I would like to believe this is a story I’m telling. I need to believe it. I must believe it. Those who can believe that such stories are only stories have a better chance. If it’s a story I’m telling, then I have a control over the ending.
Margaret Atwood, The Handmaid’s Tale

In 1985, Canadian author Margaret Atwood published a dystopian novel written in fragments. It contains a scary vision, a disturbing compilation of every thinkable evil humankind may be capable of. Offred, the main character and narrator, explains the world she lives in: Gilead, a theonomic state with a totalitarian structure that is ruled by a male military elite. Atwood’s novel points out how religious and political fanaticism fuel social inequality, censorship, and the limitation of individual rights. The Handmaid’s Tale challenges conventions and expectations and enthrals the reader who reconnects all the pieces of this shocking story. The Handmaid’s Tale has been adapted for TV, film, radio, stage, and opera. There is also a graphic novel. Furthermore, it has inspired women fighting for their rights against conservative forces in many countries around the world. Eventually, in 2019, Atwood published a second novel, The Testaments, in which new female perspectives on Gilead and its decline are elaborated.The Handmaid’s Tale has become a frame for articulating and discussing controversial aspects of contemporary society such as gender relationships, power and political structures, ecology and catastrophe, reproduction and family, love and loyalty, domination and subversion, and the role of science. Religion plays a crucial yet still ambivalent role: it offers the main legitimation for the oppressive power of the cruel theocracy and at the same time it is a source of hope and motivation for subverting the whole system. The Bible is also used in controversial ways, as a means of subjugation and as a text that enables resistance.
The editors of JRFM invite contributions for the May 2024 issue that address the multifaceted and controversial roles of religion in The Handmaid’s Tale in and beyond the novel of 1985. Consideration of the various ramifications of this narrative in different media and decades and of its impact on politics and social debates are welcome, as is in-depth analysis of The Handmaid’s Tale that focusses on the role and significance of religion, references to the history of religions, and ethical and philosophical aspects as well as its social criticism. Different approaches can be taken and a variety of questions asked, such as:


• How is religion represented and which aspects of religion are addressed in Margaret Atwood’s novels from 1985 and 2019? What is the religious background of Gilead? Whose interests does it serve?
• Can we identify a change in how religion is represented in the novel’s adaptations for different media, including audiovisual versions, the graphic novel, and performed iterations? Why?
• What is the hermeneutical dimension of the Bible in The Handmaid’s Tale?
• Which contemporary dimensions of religion and society are challenged by the narrative universe of The Handmaid’s Tale?
• What could be the role of dystopian narrative in staging religion today?

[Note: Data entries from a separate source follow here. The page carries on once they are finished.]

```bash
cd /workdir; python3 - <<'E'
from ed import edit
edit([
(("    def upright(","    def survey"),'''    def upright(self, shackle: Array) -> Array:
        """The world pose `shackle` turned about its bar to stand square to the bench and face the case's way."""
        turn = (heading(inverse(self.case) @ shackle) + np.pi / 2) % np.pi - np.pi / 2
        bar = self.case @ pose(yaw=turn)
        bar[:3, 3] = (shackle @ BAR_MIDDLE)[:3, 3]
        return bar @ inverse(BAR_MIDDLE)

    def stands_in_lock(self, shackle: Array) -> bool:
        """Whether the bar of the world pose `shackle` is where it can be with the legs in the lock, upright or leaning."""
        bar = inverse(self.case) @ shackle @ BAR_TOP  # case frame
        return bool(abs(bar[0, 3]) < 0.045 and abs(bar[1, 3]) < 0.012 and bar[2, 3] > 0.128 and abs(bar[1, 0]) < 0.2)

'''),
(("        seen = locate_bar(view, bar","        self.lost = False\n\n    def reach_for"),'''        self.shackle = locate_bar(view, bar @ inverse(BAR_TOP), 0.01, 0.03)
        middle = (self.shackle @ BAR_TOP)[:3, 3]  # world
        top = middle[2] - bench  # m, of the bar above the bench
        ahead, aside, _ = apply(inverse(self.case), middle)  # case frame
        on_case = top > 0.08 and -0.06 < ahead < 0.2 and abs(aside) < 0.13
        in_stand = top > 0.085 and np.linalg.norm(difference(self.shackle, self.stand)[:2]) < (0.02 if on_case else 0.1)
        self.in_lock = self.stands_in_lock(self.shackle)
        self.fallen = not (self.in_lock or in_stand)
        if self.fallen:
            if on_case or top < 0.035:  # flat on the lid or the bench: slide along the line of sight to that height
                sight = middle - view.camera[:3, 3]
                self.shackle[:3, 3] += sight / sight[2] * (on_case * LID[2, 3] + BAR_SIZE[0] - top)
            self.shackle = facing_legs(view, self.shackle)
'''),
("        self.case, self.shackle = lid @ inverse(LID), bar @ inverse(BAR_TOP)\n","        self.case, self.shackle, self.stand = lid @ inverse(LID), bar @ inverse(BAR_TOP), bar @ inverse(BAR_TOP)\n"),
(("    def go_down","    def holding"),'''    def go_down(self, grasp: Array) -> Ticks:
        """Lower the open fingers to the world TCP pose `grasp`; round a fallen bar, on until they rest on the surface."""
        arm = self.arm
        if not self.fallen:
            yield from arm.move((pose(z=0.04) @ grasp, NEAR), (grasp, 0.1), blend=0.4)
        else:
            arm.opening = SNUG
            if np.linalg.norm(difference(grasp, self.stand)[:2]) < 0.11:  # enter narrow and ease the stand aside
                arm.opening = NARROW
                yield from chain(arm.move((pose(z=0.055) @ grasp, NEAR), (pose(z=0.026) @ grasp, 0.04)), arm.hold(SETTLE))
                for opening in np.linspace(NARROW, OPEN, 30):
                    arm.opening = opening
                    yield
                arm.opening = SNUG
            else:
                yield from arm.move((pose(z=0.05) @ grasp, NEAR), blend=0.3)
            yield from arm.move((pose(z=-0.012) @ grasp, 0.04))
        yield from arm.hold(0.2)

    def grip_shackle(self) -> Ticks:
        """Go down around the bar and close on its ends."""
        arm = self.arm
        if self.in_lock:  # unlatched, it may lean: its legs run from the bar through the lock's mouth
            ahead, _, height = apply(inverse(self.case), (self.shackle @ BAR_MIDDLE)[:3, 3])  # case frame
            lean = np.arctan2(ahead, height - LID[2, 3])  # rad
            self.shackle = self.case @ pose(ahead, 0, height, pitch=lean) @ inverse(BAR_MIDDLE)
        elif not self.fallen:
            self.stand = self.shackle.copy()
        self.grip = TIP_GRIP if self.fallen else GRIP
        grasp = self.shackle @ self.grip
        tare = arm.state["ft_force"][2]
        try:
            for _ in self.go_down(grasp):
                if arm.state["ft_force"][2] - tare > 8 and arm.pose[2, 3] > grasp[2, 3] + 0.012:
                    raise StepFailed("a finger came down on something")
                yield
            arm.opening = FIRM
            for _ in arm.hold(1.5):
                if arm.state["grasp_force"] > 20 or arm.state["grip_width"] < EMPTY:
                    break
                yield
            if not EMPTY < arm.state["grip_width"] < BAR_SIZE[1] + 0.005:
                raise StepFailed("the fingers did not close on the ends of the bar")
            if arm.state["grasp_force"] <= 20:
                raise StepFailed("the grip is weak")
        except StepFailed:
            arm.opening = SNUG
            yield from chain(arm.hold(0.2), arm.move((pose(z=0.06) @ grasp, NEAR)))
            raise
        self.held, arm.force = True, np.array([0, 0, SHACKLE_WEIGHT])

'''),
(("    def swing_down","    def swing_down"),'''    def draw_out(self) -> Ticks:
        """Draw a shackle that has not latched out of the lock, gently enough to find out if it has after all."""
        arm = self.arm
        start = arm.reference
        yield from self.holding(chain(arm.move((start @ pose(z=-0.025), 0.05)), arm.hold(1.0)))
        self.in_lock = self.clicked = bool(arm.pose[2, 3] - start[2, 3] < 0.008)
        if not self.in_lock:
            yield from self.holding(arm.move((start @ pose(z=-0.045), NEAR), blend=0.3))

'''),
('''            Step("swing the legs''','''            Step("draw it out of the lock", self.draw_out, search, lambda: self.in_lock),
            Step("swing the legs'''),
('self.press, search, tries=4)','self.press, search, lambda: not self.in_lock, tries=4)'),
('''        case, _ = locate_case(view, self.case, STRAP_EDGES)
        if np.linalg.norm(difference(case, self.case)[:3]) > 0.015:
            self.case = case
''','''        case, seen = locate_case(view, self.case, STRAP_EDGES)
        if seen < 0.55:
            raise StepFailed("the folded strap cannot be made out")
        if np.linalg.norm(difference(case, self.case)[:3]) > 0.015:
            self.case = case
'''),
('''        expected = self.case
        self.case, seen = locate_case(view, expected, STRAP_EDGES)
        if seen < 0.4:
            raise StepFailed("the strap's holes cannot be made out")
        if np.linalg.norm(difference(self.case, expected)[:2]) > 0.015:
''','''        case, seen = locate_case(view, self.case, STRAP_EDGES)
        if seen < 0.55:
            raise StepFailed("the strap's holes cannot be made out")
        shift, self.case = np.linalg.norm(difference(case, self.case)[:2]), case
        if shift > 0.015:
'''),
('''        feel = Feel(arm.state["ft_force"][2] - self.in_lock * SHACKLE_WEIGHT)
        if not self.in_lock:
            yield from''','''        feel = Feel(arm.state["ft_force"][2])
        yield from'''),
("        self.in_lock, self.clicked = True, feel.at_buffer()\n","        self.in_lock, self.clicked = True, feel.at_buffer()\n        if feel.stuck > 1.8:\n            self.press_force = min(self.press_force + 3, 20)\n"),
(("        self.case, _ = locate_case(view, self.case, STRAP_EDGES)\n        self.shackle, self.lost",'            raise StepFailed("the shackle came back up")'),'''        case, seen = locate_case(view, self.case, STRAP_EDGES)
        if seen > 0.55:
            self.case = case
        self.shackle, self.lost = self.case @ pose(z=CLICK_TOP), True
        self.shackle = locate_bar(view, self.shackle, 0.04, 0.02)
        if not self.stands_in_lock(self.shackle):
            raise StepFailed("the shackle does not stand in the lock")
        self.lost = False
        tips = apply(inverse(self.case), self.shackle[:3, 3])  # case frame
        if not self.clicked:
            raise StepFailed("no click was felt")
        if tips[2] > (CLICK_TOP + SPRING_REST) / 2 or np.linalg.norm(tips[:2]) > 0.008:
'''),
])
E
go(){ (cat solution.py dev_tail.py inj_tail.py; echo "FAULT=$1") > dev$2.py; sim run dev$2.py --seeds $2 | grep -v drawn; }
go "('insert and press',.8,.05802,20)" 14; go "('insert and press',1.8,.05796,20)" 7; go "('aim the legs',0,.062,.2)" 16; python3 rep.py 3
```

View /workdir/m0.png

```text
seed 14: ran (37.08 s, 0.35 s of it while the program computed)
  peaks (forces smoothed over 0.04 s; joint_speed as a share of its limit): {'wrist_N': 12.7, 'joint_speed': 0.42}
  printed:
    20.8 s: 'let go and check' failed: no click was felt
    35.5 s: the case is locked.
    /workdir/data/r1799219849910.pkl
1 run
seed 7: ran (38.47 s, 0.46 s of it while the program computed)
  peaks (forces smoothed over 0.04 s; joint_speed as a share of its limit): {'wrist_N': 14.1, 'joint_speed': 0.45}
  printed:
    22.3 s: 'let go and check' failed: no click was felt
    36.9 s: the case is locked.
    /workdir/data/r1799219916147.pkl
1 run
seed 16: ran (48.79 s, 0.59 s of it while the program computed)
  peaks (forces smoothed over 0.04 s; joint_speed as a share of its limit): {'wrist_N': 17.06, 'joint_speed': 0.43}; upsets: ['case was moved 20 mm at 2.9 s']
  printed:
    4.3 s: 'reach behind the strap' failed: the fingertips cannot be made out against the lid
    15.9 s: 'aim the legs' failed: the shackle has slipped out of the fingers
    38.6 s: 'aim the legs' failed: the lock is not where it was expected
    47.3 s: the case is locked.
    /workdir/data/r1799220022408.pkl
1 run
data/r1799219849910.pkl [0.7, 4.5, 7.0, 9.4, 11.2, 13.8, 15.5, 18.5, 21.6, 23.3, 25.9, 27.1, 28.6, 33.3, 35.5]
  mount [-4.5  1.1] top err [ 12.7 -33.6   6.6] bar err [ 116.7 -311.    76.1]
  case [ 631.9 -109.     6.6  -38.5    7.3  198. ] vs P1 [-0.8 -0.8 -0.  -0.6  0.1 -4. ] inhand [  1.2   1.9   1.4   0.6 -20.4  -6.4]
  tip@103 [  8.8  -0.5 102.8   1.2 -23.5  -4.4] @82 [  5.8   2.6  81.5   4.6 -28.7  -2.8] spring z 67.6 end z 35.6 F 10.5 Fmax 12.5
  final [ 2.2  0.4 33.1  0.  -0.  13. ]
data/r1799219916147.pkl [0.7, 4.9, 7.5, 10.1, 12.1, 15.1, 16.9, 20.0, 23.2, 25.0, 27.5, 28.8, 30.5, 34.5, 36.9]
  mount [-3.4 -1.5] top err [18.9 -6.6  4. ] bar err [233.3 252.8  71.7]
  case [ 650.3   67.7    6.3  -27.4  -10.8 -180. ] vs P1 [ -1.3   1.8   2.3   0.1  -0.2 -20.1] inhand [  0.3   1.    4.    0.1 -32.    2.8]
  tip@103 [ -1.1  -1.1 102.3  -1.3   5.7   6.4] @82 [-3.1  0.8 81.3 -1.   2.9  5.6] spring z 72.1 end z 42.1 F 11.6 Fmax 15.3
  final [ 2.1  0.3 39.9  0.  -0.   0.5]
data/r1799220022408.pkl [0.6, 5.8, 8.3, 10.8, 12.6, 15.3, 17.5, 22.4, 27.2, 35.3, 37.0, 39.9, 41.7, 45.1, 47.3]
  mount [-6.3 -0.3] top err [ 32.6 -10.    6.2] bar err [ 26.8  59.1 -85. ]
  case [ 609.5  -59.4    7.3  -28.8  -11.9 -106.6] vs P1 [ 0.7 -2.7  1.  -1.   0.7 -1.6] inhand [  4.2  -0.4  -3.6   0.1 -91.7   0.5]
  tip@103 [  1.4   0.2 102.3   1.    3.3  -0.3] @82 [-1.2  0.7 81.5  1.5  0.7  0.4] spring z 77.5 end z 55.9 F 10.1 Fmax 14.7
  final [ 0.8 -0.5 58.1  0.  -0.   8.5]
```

We hope for an innovative scholarly discussion across a broad spectrum of case studies that includes the different adaptations and further works inspired by Margaret Atwood’s novel. Scholars of literature, cinema and media studies, theology, and the study of religion, as well as of sociology or political sciences and other disciplines are invited to contribute to this issue.The issue also includes an open section for articles on other topics in keeping with the profile of JRFM. The deadline for all submissions is 30 June 2023. Contributions of 5,000 to 7,000 words (including notes) should be submitted for double-blind peer review through the journal homepage at www.jrfm.eu. We kindly ask authors to register and to consider the instructions for submitting contributions, especially the style guide. Publication is scheduled for May 2024. For questions regarding this call for papers or the submission and publication process, please contact the editors of the issue, Natalie Fritz (natalie.fritz@kath.ch) and Daria Pezzoli-Olgiati (pezzoli@lmu.de).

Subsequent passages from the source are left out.